Language Promotion Through Music
Latest Posts • September 28 2021
Music and speech have a lot in common. Characteristics such as pitch, tempo, intonation and timbre play an equally important role in speaking and in making music. In fact, musical and linguistic stimuli are even processed in the same regions of the brain. And on top of that, children develop the ability to sing and speak at the same time. It’s no wonder that musical language development is used so successfully. But how exactly does language promotion through music work?
For age-appropriate language development, a good early musical education can already have a positive effect on all children. We observe this every day in our Kling Klong classes.
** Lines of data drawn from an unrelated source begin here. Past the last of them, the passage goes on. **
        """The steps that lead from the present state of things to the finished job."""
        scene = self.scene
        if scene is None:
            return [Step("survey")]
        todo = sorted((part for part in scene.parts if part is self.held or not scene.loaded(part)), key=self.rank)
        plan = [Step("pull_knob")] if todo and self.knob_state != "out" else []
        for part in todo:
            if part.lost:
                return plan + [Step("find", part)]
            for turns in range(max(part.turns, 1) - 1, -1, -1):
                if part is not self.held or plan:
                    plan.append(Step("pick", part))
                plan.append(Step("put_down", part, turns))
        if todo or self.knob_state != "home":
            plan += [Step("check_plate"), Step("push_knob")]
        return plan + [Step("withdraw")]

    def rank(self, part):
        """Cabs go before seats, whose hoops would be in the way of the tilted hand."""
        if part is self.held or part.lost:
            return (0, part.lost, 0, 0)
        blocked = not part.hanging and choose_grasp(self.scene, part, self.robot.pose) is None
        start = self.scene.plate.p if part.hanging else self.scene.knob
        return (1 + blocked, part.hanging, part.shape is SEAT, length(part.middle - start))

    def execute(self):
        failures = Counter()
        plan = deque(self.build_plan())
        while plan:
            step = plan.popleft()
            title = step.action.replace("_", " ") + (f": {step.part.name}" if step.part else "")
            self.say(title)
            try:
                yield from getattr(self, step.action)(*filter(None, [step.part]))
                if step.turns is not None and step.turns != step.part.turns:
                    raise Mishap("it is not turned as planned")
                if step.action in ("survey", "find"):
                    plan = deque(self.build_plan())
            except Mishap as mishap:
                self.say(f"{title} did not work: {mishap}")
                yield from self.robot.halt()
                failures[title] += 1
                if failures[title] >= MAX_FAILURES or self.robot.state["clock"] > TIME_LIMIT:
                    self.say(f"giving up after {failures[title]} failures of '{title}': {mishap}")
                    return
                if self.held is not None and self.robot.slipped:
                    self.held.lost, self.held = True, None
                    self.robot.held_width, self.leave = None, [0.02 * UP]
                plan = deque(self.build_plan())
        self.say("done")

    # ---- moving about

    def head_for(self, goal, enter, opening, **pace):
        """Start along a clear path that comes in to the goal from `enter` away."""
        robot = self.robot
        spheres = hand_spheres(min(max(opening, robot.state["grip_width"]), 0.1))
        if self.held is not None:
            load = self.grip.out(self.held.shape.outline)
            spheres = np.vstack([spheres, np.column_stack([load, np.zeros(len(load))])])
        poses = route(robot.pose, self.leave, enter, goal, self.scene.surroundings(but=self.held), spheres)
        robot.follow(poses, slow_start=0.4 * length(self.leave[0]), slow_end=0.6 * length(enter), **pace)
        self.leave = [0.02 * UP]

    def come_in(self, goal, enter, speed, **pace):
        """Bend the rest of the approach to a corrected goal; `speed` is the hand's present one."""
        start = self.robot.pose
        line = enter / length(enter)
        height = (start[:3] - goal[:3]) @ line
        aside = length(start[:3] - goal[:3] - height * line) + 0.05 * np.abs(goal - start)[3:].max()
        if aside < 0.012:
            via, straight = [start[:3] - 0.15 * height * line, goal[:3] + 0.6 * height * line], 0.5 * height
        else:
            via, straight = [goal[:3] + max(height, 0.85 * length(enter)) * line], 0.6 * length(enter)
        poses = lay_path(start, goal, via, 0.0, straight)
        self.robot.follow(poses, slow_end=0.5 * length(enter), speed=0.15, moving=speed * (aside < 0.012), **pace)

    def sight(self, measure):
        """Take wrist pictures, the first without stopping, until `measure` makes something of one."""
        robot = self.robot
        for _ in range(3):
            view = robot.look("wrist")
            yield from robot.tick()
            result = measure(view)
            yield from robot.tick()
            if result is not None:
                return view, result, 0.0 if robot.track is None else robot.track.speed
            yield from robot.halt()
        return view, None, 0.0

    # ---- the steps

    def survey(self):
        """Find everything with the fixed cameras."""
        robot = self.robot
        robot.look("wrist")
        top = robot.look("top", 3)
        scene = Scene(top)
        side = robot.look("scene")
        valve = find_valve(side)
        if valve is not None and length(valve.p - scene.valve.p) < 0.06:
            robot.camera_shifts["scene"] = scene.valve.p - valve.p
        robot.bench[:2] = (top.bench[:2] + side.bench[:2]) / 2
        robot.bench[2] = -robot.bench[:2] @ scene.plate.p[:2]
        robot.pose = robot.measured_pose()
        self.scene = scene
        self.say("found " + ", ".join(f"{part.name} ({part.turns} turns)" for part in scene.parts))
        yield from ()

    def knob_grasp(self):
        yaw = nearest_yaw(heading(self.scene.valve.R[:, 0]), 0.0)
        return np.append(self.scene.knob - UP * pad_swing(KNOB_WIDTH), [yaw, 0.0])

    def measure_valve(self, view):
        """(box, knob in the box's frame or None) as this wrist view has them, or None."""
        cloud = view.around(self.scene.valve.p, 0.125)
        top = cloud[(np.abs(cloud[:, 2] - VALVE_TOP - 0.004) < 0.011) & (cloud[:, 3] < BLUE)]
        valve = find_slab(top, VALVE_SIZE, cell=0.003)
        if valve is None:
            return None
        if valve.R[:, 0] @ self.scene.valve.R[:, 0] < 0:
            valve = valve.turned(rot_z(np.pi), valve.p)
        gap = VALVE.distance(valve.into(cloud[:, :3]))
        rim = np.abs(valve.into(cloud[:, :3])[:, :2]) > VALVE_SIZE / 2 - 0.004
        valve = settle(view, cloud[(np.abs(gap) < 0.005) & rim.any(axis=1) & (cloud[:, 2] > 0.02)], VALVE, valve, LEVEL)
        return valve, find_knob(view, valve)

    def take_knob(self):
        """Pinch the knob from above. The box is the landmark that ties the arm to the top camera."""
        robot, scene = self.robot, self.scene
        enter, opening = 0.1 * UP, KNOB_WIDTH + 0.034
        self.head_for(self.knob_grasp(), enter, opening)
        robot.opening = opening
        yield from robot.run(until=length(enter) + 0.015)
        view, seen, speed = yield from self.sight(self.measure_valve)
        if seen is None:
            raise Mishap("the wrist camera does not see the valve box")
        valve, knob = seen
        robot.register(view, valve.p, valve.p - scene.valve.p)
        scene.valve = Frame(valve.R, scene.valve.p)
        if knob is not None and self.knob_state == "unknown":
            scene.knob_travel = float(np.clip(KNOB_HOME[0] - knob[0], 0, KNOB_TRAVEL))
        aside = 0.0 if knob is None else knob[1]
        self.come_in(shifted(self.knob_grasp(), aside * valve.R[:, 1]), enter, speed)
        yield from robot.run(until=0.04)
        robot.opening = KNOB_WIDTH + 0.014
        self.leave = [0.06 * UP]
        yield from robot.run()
Targeted musical language development is then used more with older children who have catch-up deficits in their language development.
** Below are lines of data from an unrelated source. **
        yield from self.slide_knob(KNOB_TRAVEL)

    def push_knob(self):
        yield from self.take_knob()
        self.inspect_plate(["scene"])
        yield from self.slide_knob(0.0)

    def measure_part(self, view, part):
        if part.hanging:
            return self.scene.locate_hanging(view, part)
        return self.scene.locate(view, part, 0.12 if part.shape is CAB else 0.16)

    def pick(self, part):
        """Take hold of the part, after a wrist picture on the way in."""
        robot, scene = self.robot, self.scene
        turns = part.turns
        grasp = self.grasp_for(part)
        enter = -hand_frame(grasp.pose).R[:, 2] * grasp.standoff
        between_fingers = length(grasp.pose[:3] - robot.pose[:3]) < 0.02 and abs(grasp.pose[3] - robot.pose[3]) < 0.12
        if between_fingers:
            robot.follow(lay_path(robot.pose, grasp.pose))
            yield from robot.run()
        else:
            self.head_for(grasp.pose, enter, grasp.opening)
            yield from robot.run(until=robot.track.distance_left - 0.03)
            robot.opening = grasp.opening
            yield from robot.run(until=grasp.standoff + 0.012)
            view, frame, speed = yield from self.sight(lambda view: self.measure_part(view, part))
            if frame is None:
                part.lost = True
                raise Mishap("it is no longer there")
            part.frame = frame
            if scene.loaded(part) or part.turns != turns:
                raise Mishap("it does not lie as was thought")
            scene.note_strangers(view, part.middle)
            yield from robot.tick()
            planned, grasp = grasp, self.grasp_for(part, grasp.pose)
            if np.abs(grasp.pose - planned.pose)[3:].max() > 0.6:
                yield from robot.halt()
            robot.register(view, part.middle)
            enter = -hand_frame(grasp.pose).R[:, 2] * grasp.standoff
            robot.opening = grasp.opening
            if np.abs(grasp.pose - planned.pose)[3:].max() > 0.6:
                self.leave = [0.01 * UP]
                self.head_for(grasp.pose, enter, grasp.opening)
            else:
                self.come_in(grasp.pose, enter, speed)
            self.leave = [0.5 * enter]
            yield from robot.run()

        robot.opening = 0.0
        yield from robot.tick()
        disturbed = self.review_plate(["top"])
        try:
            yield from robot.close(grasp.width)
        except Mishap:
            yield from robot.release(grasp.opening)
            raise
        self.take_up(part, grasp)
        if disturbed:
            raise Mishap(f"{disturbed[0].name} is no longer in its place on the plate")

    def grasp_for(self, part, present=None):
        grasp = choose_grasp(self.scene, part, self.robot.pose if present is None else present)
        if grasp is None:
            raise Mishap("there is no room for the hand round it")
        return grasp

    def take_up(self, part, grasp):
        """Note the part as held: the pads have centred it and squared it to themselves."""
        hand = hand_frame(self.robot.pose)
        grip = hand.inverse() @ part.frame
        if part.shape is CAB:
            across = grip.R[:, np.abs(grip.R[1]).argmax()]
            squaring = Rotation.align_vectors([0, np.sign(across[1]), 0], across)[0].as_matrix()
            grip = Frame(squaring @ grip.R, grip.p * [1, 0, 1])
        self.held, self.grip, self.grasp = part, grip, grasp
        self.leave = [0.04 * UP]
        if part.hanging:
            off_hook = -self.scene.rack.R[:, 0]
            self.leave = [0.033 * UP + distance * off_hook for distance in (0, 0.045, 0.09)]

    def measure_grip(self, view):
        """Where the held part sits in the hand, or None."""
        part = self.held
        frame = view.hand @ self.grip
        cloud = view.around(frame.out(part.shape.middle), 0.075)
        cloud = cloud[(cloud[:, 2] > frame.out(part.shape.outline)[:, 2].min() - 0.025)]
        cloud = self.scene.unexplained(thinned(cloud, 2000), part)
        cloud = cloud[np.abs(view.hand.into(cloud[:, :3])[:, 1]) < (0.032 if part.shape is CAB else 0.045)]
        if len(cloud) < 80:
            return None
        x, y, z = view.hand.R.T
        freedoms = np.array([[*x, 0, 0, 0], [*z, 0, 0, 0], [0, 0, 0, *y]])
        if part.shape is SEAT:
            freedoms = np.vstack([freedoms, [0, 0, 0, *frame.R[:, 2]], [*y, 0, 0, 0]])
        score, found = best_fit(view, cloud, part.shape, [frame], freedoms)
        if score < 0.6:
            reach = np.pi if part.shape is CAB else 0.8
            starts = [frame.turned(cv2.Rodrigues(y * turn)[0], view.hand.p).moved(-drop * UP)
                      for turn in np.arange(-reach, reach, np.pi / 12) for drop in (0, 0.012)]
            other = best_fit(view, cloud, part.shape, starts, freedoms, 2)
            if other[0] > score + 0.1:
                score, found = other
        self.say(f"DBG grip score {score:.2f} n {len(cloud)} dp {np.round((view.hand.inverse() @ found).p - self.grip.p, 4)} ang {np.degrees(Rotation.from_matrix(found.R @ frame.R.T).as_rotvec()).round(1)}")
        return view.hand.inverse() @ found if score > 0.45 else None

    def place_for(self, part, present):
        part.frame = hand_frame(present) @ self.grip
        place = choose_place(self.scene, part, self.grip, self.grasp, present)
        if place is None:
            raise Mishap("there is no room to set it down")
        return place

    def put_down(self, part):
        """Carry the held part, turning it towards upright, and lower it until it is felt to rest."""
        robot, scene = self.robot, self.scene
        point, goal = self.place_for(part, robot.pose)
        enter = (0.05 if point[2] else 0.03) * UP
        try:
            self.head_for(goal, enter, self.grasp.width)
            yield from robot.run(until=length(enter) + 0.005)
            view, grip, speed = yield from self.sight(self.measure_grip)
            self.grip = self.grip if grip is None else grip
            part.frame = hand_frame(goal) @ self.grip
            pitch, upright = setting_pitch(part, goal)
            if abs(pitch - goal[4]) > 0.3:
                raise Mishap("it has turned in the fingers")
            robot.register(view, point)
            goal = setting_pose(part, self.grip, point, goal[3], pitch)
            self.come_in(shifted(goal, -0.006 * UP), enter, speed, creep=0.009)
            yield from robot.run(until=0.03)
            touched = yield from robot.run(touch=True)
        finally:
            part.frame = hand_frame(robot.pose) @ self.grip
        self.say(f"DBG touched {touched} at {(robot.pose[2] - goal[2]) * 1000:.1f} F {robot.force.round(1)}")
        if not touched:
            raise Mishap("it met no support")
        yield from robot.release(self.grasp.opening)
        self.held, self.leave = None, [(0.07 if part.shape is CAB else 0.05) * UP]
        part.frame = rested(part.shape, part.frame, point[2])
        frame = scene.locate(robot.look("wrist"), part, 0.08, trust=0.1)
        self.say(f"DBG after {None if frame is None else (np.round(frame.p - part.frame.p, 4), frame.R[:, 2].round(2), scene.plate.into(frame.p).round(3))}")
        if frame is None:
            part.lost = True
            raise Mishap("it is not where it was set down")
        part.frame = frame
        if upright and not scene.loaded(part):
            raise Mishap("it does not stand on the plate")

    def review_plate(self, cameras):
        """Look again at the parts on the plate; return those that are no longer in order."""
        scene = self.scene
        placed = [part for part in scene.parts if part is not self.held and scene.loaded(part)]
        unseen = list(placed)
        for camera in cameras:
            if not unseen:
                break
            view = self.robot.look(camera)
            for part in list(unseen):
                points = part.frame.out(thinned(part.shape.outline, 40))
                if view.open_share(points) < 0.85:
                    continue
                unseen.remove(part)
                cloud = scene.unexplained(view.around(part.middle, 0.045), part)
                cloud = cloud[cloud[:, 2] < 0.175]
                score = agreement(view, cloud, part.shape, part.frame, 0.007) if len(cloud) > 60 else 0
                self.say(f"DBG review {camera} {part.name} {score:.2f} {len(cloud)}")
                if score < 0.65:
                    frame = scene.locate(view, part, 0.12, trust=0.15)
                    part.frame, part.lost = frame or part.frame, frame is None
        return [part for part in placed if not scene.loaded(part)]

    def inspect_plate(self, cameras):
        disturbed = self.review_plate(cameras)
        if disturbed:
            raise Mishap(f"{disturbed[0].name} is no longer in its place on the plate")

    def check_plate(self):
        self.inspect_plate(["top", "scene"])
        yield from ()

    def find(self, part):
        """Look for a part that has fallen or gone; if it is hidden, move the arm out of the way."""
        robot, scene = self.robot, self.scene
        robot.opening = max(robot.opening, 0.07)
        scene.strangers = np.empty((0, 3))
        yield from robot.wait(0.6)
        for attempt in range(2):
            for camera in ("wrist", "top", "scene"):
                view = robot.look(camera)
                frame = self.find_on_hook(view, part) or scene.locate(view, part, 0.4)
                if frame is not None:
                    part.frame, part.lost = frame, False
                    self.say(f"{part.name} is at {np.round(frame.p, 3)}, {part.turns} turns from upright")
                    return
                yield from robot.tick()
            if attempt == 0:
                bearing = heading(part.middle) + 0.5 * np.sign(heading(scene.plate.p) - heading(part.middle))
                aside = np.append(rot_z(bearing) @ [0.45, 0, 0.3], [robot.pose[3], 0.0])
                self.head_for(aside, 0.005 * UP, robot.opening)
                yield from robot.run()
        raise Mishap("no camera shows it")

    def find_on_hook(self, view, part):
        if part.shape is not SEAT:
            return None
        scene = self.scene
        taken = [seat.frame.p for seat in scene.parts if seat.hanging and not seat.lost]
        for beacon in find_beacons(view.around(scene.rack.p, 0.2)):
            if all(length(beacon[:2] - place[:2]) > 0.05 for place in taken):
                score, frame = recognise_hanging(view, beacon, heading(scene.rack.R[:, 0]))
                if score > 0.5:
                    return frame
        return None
The difference to speech and music therapy
Therapy is used against specific speech disorders such as a sibilant disorder or stuttering. Speech disorders of this type should be treated by speech therapy in consultation with a pediatrician. Accordingly, speech therapy comes into play when a disorder is to be compensated.
Language support, on the other hand, can already be used prophylactically.
These are the areas that musical language development influences
Singing and making music as it takes place in early music education with younger children promotes, among other things, phonological awareness through playful learning of sounds, syllables and rhymes. A good sense of sounds and syllables is important later, especially when learning to read and write. In addition, singing expands and improves vocabulary. Catchy rhythms and rhymes make it easier to remember new words and internalize them more quickly.
When older children – around elementary school age – begin to learn an instrument, music training can also provide an improved sense of language.
By the way: Both hemispheres of the brain are involved in the processing of music and language. Speech as linguistic grammar and structure is predominantly processed in the left hemisphere of the brain. Speech melody and speech rhythm, on the other hand, are processed more in the right hemisphere of the brain. The speech melody is, so to speak, the “speech music”.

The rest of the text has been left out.